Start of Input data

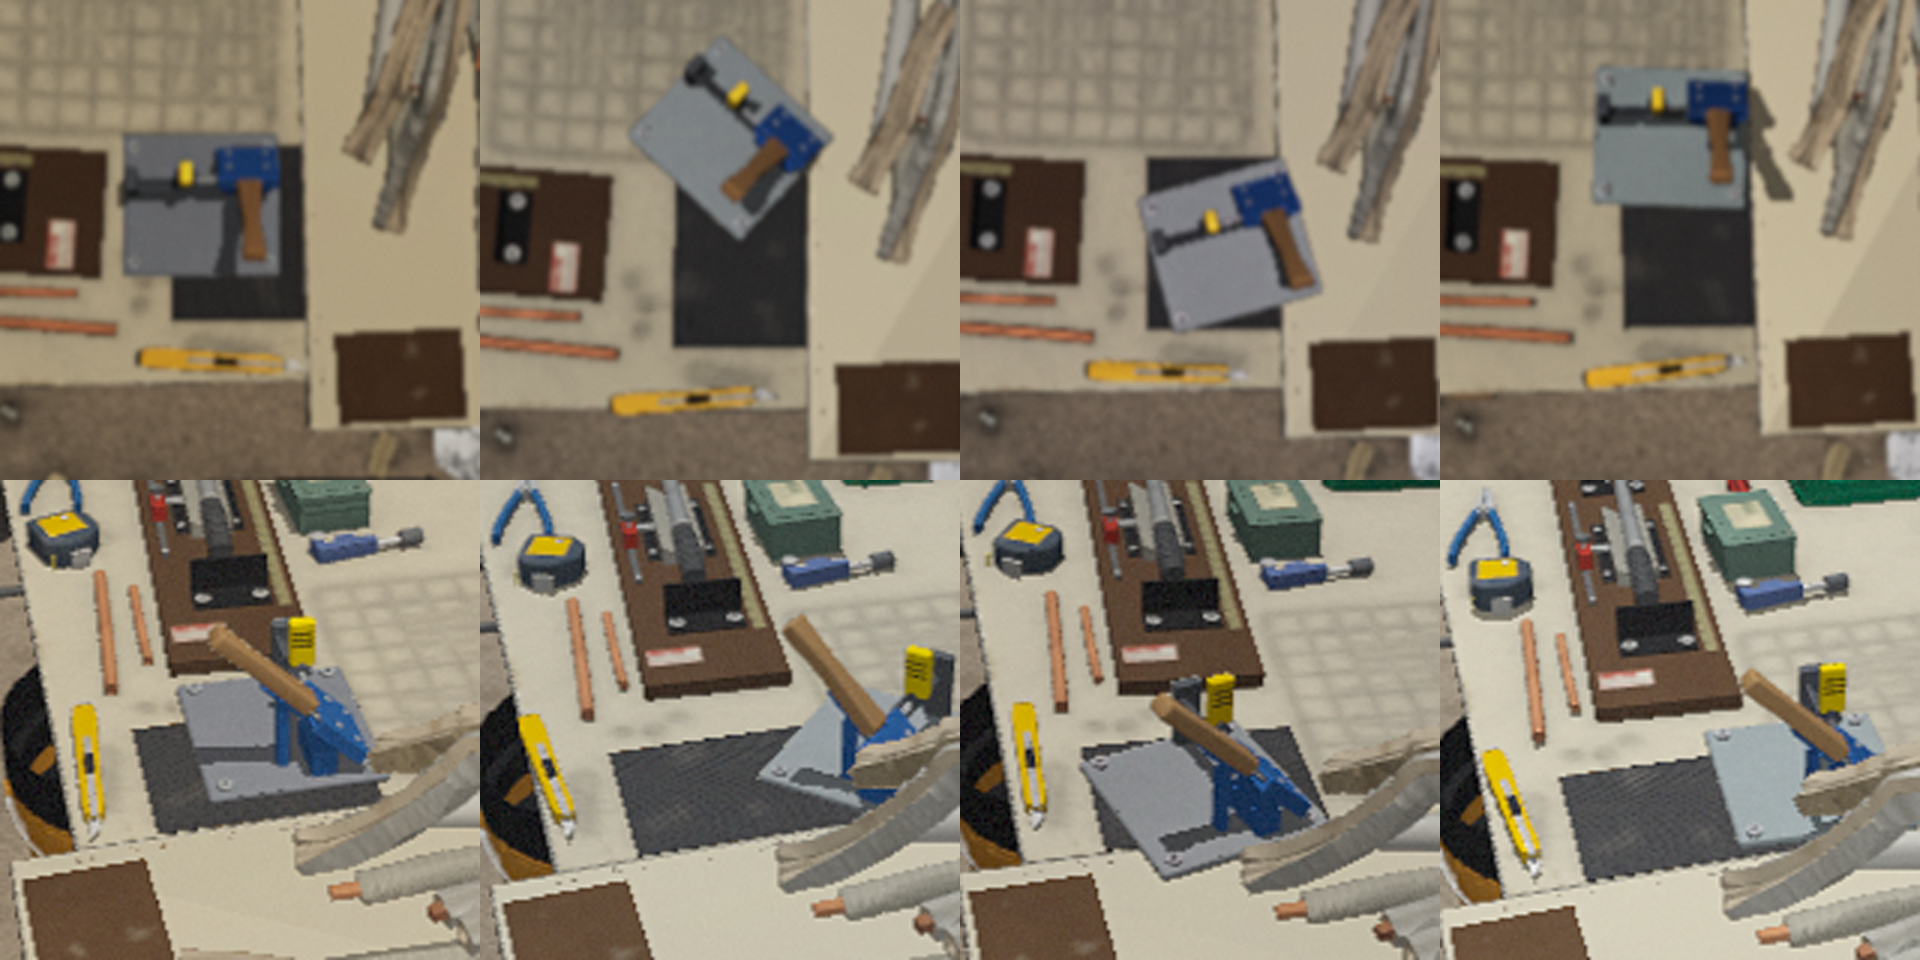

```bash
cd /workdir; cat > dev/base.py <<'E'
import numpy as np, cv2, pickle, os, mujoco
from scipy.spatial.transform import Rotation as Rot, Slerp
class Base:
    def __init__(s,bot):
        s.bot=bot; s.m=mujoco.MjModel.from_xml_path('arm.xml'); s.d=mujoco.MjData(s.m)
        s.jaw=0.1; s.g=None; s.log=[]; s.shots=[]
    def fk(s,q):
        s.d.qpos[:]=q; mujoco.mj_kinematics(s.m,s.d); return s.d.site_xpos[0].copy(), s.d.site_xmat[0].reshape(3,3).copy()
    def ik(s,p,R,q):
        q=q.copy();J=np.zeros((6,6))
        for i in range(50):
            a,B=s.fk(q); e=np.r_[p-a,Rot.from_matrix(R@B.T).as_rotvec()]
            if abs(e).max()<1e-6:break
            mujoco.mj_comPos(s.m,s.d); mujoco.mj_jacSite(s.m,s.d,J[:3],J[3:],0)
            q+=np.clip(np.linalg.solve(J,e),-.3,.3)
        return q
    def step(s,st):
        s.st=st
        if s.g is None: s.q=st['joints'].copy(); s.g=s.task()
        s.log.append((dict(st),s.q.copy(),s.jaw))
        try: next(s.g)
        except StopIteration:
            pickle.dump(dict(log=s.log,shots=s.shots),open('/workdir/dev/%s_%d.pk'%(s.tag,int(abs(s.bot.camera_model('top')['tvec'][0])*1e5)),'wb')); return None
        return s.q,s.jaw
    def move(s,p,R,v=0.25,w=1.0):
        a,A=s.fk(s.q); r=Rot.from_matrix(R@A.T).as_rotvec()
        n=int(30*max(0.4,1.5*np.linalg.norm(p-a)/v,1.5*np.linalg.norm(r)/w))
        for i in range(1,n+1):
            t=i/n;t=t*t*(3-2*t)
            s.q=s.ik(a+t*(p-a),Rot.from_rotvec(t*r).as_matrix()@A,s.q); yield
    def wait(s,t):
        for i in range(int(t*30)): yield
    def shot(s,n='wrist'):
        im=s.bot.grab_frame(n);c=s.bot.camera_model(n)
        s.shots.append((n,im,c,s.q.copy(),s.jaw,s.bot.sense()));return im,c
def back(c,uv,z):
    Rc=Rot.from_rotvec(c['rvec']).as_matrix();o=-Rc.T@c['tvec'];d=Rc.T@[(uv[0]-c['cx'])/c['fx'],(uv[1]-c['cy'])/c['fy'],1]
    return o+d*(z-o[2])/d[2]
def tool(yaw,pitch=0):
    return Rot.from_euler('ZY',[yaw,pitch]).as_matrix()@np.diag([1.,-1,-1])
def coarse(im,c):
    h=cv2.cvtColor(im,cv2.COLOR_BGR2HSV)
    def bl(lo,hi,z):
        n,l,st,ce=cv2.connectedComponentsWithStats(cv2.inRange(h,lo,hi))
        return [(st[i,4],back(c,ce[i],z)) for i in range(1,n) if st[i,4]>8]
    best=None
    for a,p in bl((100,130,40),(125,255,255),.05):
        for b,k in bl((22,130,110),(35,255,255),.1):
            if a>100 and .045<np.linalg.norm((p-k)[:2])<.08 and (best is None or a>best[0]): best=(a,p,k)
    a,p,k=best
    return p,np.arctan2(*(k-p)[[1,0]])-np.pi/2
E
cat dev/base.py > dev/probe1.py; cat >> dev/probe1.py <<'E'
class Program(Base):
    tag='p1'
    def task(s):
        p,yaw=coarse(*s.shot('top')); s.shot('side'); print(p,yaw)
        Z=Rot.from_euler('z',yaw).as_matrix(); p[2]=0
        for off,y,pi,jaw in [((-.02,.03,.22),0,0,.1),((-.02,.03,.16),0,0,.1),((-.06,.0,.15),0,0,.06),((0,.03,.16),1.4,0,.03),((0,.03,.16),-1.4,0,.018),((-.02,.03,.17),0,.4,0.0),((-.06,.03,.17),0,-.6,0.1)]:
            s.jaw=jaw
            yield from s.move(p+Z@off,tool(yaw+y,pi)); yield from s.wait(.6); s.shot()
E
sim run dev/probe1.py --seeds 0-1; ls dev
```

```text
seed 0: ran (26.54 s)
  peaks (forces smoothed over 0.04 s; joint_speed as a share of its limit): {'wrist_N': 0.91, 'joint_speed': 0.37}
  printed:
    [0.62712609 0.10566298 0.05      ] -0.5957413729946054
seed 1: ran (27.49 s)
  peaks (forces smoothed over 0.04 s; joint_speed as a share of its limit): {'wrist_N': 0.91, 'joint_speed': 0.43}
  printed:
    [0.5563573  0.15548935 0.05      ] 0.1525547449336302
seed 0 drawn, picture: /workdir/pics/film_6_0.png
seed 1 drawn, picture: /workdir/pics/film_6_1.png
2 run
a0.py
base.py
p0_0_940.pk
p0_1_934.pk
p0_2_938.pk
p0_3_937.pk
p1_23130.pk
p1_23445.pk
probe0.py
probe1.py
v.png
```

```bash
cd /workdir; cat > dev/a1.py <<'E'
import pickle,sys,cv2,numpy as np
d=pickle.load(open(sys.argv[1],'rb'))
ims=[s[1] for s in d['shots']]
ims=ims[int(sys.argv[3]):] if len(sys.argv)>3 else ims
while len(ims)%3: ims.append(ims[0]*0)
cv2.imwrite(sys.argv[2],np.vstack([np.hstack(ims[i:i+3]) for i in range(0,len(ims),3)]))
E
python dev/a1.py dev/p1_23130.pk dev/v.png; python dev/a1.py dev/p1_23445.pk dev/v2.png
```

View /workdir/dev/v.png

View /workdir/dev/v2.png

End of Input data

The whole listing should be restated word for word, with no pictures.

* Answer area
```bash
cd /workdir; cat > dev/base.py <<'E'
import numpy as np, cv2, pickle, os, mujoco
from scipy.spatial.transform import Rotation as Rot, Slerp
class Base:
    def __init__(s,bot):
        s.bot=bot; s.m=mujoco.MjModel.from_xml_path('arm.xml'); s.d=mujoco.MjData(s.m)
        s.jaw=0.1; s.g=None; s.log=[]; s.shots=[]
    def fk(s,q):
        s.d.qpos[:]=q; mujoco.mj_kinematics(s.m,s.d); return s.d.site_xpos[0].copy(), s.d.site_xmat[0].reshape(3,3).copy()
    def ik(s,p,R,q):
        q=q.copy();J=np.zeros((6,6))
        for i in range(50):
            a,B=s.fk(q); e=np.r_[p-a,Rot.from_matrix(R@B.T).as_rotvec()]
            if abs(e).max()<1e-6:break
            mujoco.mj_comPos(s.m,s.d); mujoco.mj_jacSite(s.m,s.d,J[:3],J[3:],0)
            q+=np.clip(np.linalg.solve(J,e),-.3,.3)
        return q
    def step(s,st):
        s.st=st
        if s.g is None: s.q=st['joints'].copy(); s.g=s.task()
        s.log.append((dict(st),s.q.copy(),s.jaw))
        try: next(s.g)
        except StopIteration:
            pickle.dump(dict(log=s.log,shots=s.shots),open('/workdir/dev/%s_%d.pk'%(s.tag,int(abs(s.bot.camera_model('top')['tvec'][0])*1e5)),'wb')); return None
        return s.q,s.jaw
    def move(s,p,R,v=0.25,w=1.0):
        a,A=s.fk(s.q); r=Rot.from_matrix(R@A.T).as_rotvec()
        n=int(30*max(0.4,1.5*np.linalg.norm(p-a)/v,1.5*np.linalg.norm(r)/w))
        for i in range(1,n+1):
            t=i/n;t=t*t*(3-2*t)
            s.q=s.ik(a+t*(p-a),Rot.from_rotvec(t*r).as_matrix()@A,s.q); yield
    def wait(s,t):
        for i in range(int(t*30)): yield
    def shot(s,n='wrist'):
        im=s.bot.grab_frame(n);c=s.bot.camera_model(n)
        s.shots.append((n,im,c,s.q.copy(),s.jaw,s.bot.sense()));return im,c
def back(c,uv,z):
    Rc=Rot.from_rotvec(c['rvec']).as_matrix();o=-Rc.T@c['tvec'];d=Rc.T@[(uv[0]-c['cx'])/c['fx'],(uv[1]-c['cy'])/c['fy'],1]
    return o+d*(z-o[2])/d[2]
def tool(yaw,pitch=0):
    return Rot.from_euler('ZY',[yaw,pitch]).as_matrix()@np.diag([1.,-1,-1])
def coarse(im,c):
    h=cv2.cvtColor(im,cv2.COLOR_BGR2HSV)
    def bl(lo,hi,z):
        n,l,st,ce=cv2.connectedComponentsWithStats(cv2.inRange(h,lo,hi))
        return [(st[i,4],back(c,ce[i],z)) for i in range(1,n) if st[i,4]>8]
    best=None
    for a,p in bl((100,130,40),(125,255,255),.05):
        for b,k in bl((22,130,110),(35,255,255),.1):
            if a>100 and .045<np.linalg.norm((p-k)[:2])<.08 and (best is None or a>best[0]): best=(a,p,k)
    a,p,k=best
    return p,np.arctan2(*(k-p)[[1,0]])-np.pi/2
E
cat dev/base.py > dev/probe1.py; cat >> dev/probe1.py <<'E'
class Program(Base):
    tag='p1'
    def task(s):
        p,yaw=coarse(*s.shot('top')); s.shot('side'); print(p,yaw)
        Z=Rot.from_euler('z',yaw).as_matrix(); p[2]=0
        for off,y,pi,jaw in [((-.02,.03,.22),0,0,.1),((-.02,.03,.16),0,0,.1),((-.06,.0,.15),0,0,.06),((0,.03,.16),1.4,0,.03),((0,.03,.16),-1.4,0,.018),((-.02,.03,.17),0,.4,0.0),((-.06,.03,.17),0,-.6,0.1)]:
            s.jaw=jaw
            yield from s.move(p+Z@off,tool(yaw+y,pi)); yield from s.wait(.6); s.shot()
E
sim run dev/probe1.py --seeds 0-1; ls dev
```

```text
seed 0: ran (26.54 s)
  peaks (forces smoothed over 0.04 s; joint_speed as a share of its limit): {'wrist_N': 0.91, 'joint_speed': 0.37}
  printed:
    [0.62712609 0.10566298 0.05      ] -0.5957413729946054
seed 1: ran (27.49 s)
  peaks (forces smoothed over 0.04 s; joint_speed as a share of its limit): {'wrist_N': 0.91, 'joint_speed': 0.43}
  printed:
    [0.5563573  0.15548935 0.05      ] 0.1525547449336302
seed 0 drawn, picture: /workdir/pics/film_6_0.png
seed 1 drawn, picture: /workdir/pics/film_6_1.png
2 run
a0.py
base.py
p0_0_940.pk
p0_1_934.pk
p0_2_938.pk
p0_3_937.pk
p1_23130.pk
p1_23445.pk
probe0.py
probe1.py
v.png
```

```bash
cd /workdir; cat > dev/a1.py <<'E'
import pickle,sys,cv2,numpy as np
d=pickle.load(open(sys.argv[1],'rb'))
ims=[s[1] for s in d['shots']]
ims=ims[int(sys.argv[3]):] if len(sys.argv)>3 else ims
while len(ims)%3: ims.append(ims[0]*0)
cv2.imwrite(sys.argv[2],np.vstack([np.hstack(ims[i:i+3]) for i in range(0,len(ims),3)]))
E
python dev/a1.py dev/p1_23130.pk dev/v.png; python dev/a1.py dev/p1_23445.pk dev/v2.png
```

View /workdir/dev/v.png

View /workdir/dev/v2.png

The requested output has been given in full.